Saat sengaja dicari sulit didapatkan, giliran tak dinanti malah datang sendiri. Imajinasi memang sulit dimengerti, seperti hatiku? Ah, bisa jadi.
Baru saja aku sedikit lega usai berbaikan dengan Mama, kini memoriku malah merambat pada hal-hal yang sebetulnya enggan diingat. Namun, tak bisa dipungkiri kenangan sepahit apa pun telah jadi bagian dari hidupku. Diinginkan atau tidak, akan tetap ada dan terpatri dalam memori.
Apalagi mengenai salah seorang paling berharga bagi kita, seketika pena dan buku yang kupegang terabaikan. Pikiran seakan membawaku mundur melintas dimensi waktu, kembali ke 5 tahun silam, tepat saat tahun pertama SMP-ku.
Badan Mama merosot hingga membentur lantai. Ia menengadah dan menatap langit-langit rumah seperti orang linglung. Tak ada suara omelannya yang selalu panjang lebar. Sebagaimana ia menegurku atau Hidan saat berbuat salah. Tidak ada wajah merah padam dengan napas tersengal menahan amarah yang membuncah. Yang ada hanya raut resah, ketakutan, putus asa, dan kegamangan di wajahnya. Gawai jadul-nya terhempas bebas seiring tangan yang melunglai.
Aku dan Hidan yang tengah bercengkerama seketika memburu ke arah Mama. Kami bersipandang, tak mengerti apa yang terjadi, tetapi aku mulai mengira-ngira yang menelepon itulah penyebabnya.
“Ma, apa yang terjadi? Siapa yang nelepon?” tanyaku sambil berusaha membantu Mama untuk berdiri.
Hidan pun turut membantu menuntun Mama tanpa banyak bertanya.
Setelah Mama duduk di kursi, aku berlari mengambil air mineral. “Ma, minum dulu.” Kuraih tangannya, tetapi masih tak direspons. Pikiran Mama entah berkelana ke mana. Hingga aku pun mendekatkan gelas ke bibir beliau.

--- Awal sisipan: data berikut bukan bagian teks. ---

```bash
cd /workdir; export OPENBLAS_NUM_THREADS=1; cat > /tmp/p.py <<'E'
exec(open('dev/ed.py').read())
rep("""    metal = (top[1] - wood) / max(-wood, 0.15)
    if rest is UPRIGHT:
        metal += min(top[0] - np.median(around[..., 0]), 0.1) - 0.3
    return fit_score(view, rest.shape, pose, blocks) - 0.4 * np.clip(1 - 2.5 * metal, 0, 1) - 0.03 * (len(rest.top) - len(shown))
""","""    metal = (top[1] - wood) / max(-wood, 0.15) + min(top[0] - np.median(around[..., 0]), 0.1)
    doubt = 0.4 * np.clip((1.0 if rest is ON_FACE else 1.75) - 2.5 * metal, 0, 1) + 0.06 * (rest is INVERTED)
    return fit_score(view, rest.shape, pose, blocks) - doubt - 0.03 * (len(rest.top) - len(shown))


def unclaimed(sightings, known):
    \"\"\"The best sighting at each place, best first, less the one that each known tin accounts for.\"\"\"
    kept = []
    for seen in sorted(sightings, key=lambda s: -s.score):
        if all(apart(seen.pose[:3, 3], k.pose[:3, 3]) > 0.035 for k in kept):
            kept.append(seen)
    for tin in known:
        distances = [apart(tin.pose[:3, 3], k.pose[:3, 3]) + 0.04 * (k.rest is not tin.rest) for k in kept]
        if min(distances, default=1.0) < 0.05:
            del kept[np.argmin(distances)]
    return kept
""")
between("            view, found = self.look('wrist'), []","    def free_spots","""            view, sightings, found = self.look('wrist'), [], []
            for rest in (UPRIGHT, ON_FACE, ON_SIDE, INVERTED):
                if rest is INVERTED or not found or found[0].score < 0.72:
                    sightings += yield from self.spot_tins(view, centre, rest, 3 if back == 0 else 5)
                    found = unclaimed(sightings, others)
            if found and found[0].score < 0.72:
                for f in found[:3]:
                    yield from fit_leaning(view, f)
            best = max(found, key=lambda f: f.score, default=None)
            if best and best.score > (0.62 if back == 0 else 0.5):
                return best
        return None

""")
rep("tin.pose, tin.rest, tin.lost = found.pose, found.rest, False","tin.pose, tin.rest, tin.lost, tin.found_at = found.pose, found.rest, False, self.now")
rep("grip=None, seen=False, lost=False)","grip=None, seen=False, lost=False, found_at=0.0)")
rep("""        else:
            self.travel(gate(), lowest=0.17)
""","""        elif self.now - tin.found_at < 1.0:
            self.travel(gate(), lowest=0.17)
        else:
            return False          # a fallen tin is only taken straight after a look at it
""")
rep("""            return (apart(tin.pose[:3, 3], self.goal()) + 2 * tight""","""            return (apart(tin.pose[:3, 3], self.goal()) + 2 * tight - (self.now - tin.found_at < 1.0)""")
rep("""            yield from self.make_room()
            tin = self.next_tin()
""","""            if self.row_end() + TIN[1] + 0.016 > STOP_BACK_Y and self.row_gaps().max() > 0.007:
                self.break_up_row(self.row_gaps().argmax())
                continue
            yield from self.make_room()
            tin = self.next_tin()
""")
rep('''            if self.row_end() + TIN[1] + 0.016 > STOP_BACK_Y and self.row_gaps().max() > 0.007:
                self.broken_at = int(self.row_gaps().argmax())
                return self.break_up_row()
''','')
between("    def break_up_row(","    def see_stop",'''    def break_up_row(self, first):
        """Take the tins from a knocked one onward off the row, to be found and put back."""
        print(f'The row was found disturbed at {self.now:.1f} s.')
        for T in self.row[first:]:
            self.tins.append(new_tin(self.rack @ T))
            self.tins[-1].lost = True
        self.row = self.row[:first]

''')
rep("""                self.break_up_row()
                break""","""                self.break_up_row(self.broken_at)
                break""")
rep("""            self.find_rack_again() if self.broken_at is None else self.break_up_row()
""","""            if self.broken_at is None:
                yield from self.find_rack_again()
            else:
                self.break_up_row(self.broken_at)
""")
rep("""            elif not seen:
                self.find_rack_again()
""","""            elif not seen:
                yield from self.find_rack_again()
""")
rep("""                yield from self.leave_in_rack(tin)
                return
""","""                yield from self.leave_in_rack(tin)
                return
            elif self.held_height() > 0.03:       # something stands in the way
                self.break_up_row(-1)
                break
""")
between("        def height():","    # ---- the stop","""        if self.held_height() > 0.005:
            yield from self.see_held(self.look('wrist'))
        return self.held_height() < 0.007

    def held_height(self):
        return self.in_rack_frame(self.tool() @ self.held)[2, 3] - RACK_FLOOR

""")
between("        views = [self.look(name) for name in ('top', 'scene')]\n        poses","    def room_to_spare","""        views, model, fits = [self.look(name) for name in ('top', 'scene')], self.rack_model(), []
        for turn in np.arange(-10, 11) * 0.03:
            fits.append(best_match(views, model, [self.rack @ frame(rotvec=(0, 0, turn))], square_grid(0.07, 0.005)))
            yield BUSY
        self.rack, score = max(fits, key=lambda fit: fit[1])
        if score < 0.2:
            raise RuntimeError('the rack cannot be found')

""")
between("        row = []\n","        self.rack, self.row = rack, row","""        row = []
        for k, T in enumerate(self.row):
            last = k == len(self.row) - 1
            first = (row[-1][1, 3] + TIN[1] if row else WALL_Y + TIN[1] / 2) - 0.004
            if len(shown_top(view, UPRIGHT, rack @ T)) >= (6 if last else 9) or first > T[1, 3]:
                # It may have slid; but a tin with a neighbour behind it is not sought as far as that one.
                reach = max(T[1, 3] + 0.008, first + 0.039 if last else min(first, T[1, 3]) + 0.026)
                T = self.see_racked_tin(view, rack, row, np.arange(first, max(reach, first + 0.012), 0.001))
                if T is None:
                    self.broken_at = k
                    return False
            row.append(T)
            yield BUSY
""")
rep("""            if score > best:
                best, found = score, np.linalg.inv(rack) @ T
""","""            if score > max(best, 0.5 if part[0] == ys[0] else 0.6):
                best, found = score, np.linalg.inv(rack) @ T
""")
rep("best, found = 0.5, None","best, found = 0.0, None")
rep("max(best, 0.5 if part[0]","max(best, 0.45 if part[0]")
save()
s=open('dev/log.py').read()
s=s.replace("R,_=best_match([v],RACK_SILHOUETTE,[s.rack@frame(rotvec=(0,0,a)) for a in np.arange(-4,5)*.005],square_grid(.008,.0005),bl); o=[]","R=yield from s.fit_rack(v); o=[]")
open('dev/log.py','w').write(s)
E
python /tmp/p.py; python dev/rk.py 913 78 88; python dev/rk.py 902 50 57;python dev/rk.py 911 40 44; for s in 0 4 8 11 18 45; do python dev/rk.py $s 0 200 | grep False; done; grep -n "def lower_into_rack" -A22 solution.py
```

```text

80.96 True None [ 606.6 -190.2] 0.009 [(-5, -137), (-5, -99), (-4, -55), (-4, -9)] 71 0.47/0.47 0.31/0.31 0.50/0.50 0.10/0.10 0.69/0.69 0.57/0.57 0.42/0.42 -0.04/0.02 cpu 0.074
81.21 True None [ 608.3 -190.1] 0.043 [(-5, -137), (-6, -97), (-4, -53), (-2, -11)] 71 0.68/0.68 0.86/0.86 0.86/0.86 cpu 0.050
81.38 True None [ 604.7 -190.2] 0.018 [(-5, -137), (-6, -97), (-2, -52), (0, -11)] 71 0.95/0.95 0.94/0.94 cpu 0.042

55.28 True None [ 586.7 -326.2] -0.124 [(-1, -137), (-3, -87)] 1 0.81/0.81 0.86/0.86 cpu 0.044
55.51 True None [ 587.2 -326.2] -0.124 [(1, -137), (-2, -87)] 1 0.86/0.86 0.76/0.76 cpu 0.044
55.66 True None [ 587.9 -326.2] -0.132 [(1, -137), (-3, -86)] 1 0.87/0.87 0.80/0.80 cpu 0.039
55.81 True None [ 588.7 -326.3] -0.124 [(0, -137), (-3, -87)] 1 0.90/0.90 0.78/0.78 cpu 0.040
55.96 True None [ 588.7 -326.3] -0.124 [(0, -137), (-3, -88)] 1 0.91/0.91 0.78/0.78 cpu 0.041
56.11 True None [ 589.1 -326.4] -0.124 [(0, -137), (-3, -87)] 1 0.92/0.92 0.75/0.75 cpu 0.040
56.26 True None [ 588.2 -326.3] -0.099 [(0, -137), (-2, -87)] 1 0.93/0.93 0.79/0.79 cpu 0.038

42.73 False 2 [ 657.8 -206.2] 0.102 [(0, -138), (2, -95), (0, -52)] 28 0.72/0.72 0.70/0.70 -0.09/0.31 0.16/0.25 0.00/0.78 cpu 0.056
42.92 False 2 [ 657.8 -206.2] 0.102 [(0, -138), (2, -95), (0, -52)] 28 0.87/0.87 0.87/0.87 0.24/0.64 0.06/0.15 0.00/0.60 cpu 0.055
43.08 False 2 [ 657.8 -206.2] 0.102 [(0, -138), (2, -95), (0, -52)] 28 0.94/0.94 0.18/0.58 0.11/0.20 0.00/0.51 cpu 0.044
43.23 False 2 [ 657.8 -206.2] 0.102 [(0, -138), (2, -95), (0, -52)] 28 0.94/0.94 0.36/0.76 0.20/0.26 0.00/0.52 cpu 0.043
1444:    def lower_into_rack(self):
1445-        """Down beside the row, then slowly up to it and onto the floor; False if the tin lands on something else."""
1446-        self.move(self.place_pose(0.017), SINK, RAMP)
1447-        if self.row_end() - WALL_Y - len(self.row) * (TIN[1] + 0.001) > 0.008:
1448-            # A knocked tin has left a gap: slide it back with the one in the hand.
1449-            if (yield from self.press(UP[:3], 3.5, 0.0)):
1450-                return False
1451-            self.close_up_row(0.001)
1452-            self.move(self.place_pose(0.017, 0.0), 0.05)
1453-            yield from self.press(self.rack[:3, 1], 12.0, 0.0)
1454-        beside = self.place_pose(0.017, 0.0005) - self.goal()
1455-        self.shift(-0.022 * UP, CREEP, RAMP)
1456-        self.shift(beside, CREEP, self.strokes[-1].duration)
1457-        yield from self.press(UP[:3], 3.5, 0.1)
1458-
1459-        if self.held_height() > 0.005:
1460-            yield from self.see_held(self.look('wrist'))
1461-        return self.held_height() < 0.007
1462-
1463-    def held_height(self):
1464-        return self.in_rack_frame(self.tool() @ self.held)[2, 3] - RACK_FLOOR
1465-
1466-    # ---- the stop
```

Seakan disadarkan oleh air yang sedikit menyentuh bibir Mama, ia mengerjap. Menatap sendu padaku, lalu menurut untuk meneguk air.
“Mama, baik-baik aja, kan?” Aku meletakkan gelas, lalu mengusap jemari beliau.
Mama mulai berkaca-kaca, tak ada sepatah pun kata yang terucap. Aku dan Hidan masih menanti jawaban dengan resah.
“Papa kalian,” katanya seiring sebulir bening yang lolos di pipi.
“Papa kenapa, Ma?” Segala pikiran buruk memberondong kepalaku tanpa ampun.
Hidan pun turut betanya, “Ma, ada apa?”
“Papa kalian kecelakaan,” lirih Mama sambil terisak.
Seketika itu, punggungku terhempas ke sandaran kursi. Ingin menampiknya dan berharap itu adalah mimpi.
Hidan yang tengah berdiri pun menatap Mama dengan raut tak percaya. Namun, penjelasan Mama selanjutnya menguatkan. Kecelakaan itu ialah kebenaran.
Demi Tuhan, aku menyesal. Kenapa tak bisa mencegah Papa untuk tidak berangkat kerja hari ini. Bahkan saat Mama terang-terangan melarang dan sekarang firasat Mama yang diabaikan Papa pun terbukti. Bagaimana kalau Papa .... Tuhan, tolong jangan ambil nyawa Papa secepat ini.
Hingga saat kami sampai depan IGD, aku tak sanggup membendung air mata. Segala ketegaran yang mati-matian kutunjukkan demi menguatkan Mama malah menjadi senjata yang menikam ulu hati. Terlebih melihat keadaan Papa amat kritis.